The expression "If you want something done, ask a busy person to do it" might have been written with Dr Ian Boothroyd in mind. He's a frequent lecturer, panellist and conference presenter; and has co-authored many national standards for freshwater and biodiversity management, but that's just the beginning.
Ecologist Katherine Muchna says, “I’ve worked with Ian for over 16 years, and the thing that has always struck me is that he is as likely to be found chest-deep in a stream sampling invertebrates, as he is listening to an obscure band at a pub gig, or as a Commissioner in an Environment Court hearing.”
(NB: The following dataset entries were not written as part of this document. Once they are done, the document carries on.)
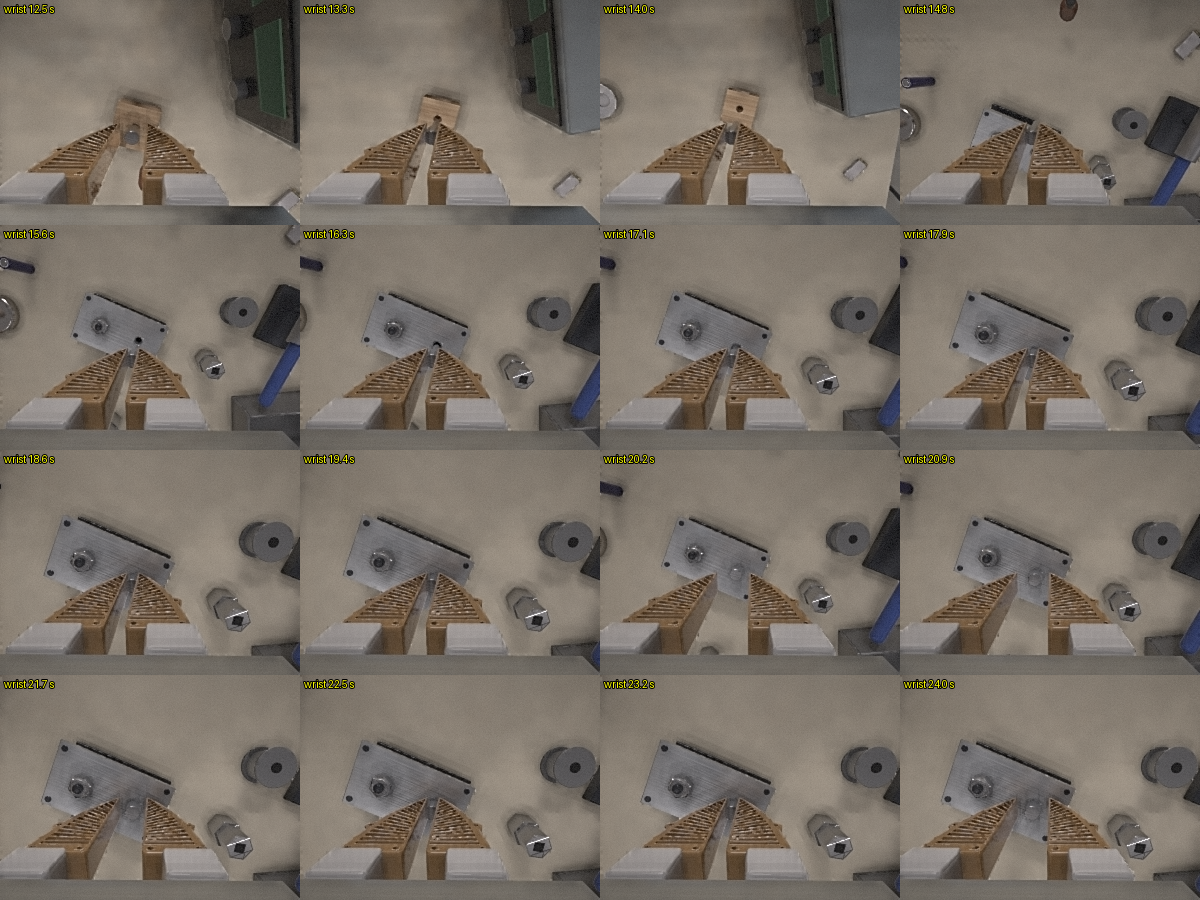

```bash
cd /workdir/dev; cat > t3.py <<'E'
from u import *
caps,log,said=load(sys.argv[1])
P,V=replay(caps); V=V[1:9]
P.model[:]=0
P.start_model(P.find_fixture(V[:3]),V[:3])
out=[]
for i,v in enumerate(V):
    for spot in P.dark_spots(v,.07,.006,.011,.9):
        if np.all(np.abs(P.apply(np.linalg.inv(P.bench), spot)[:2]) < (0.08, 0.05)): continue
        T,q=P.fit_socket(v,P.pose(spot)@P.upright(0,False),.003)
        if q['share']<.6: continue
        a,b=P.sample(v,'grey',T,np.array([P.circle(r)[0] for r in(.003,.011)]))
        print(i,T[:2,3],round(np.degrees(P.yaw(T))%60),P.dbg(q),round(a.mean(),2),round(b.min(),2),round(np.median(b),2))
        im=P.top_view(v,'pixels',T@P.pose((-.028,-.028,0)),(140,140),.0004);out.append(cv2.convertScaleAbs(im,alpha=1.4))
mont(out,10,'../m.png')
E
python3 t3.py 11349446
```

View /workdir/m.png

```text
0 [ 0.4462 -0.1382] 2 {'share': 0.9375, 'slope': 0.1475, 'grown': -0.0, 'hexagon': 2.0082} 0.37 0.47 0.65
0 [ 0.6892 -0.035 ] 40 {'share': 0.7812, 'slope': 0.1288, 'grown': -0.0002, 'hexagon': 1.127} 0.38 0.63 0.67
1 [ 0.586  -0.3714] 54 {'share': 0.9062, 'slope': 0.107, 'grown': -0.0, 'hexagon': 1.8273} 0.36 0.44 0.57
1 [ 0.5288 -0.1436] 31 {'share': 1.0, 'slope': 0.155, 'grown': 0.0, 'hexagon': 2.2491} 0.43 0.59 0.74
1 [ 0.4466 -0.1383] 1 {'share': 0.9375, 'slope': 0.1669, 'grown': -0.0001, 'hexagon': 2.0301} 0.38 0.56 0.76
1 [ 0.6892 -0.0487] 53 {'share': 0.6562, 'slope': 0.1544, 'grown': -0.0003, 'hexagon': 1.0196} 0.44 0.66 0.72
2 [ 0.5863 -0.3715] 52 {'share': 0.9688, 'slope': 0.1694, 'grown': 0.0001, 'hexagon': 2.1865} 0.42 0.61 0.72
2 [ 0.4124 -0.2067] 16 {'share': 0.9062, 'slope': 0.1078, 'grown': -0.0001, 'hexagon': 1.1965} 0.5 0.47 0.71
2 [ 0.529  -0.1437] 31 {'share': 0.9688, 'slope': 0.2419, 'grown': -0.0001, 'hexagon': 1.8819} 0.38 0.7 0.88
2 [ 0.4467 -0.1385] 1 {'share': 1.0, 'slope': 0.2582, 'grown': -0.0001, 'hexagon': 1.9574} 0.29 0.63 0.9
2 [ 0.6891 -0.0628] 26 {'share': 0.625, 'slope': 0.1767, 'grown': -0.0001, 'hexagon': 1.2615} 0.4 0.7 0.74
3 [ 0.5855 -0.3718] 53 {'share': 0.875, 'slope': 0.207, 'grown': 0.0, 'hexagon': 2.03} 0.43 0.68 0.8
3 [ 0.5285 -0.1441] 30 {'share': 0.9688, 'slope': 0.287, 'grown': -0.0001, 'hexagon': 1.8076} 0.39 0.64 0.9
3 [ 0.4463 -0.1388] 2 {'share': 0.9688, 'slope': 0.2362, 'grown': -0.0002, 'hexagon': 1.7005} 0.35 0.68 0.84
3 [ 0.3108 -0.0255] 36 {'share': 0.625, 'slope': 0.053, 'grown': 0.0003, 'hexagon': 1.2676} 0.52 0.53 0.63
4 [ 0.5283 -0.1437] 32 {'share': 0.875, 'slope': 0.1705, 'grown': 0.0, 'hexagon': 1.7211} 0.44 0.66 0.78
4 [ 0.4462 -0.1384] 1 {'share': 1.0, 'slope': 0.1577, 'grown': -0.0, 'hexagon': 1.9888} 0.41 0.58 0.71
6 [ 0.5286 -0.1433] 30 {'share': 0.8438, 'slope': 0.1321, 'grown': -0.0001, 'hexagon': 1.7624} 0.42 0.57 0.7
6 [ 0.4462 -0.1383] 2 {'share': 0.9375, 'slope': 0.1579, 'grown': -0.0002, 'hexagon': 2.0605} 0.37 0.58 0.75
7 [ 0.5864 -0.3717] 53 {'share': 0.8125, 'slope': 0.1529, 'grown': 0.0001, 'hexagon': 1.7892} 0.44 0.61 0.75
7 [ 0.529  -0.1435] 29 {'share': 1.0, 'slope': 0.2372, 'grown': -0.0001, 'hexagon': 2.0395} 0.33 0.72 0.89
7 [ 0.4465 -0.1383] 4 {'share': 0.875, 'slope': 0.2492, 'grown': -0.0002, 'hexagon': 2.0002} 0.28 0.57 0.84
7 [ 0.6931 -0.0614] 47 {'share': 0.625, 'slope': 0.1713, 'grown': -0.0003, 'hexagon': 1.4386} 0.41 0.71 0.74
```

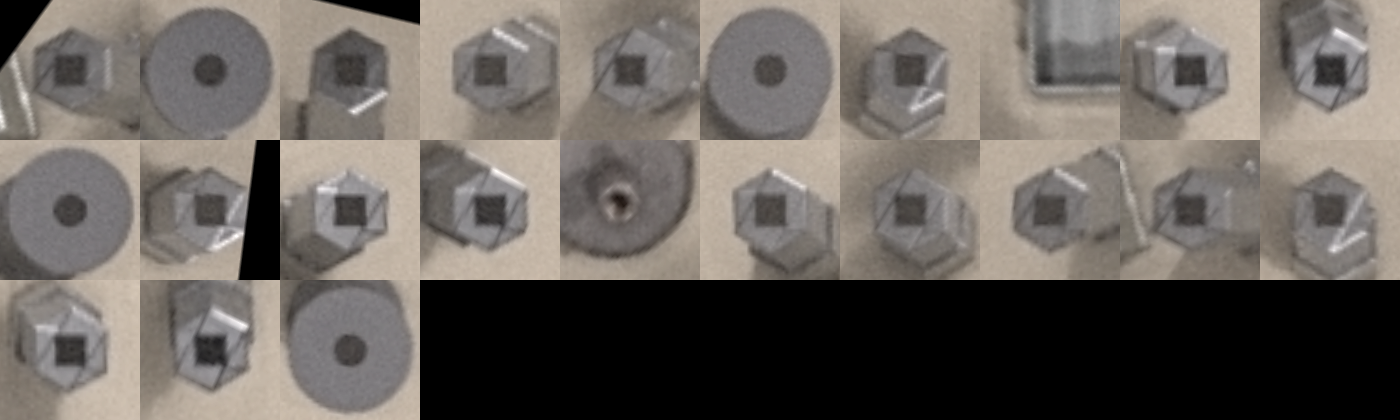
Ian’s interest in all things aquatic began in his hometown of Teignmouth and the rivers of Dartmoor. “I always had a great love of wild animals. I was totally inspired when, on a school field trip, a wild European otter swam past; at that time an extremely rare and threatened animal,” he says.
After studying freshwater ecology at the University of Wales, Ian won a Scholarship to research his PhD at the University of Waikato; and his interest in environmental monitoring led to an unexpected, but enduring, fascination.
“I was persuaded to research how midges might be good indicators of environmental damage; and soon realised how little we know about this group of insects in New Zealand,” he recalls.
“These fascinating little creatures have adapted and diversified into almost every aquatic habitat available, and my searches for them have taken me from geothermal springs to the surface of glaciers. I’ve had the good fortune to visit several countries with midges as a purpose and I now have friends all over the world who share my passion.”
As a mentor for the Auckland ecologists and biosecurity consultants, Kat Muchna says, “Ian has cultivated a team that’s more like a quirky family. We celebrate everyone’s achievements both in and out of work… and usually with a beer.”
Daniel Ahern recalls an expedition with Ian: “We were on the Karikari peninsula taking water samples on an artificial lake. In typical ecological fashion, we pulled together bits and pieces of equipment and tooted out in a little inflatable and 2.2hp motor. We worked our way around the lake on a perfect day in the winterless north. But the real pleasure of being on the job with Ian was that instead of staying in the Top 10 holiday park, as we usually would, the golf resort we were working for treated us to onsite accommodation!”
“Each one is a different group of people facing different challenges,” Ian explains. “And as you gain more experience, the more you can give back to the sector. We sometimes forget that the environment includes people, and we are all in this together.”
Outside of working hours, along with two-wheeled pursuits — road bikes and motorcycles — refereeing soccer games, being a ‘horse dad’ and climbing maunga with his family, Ian’s passion for live music is well-known. Given his all-encompassing enthusiasm it’s not really surprising that late-70s Joy Division and mid-90s Shirley Bassey both appear on his “Greatest Gigs I’ve Seen” list; as does Pink Floyd’s 1974 Dark Side of the Moon tour.
And there’s one more thing keeping him busy: “I’ve got a shed filled with midge specimens that will take me well into retirement to sort!”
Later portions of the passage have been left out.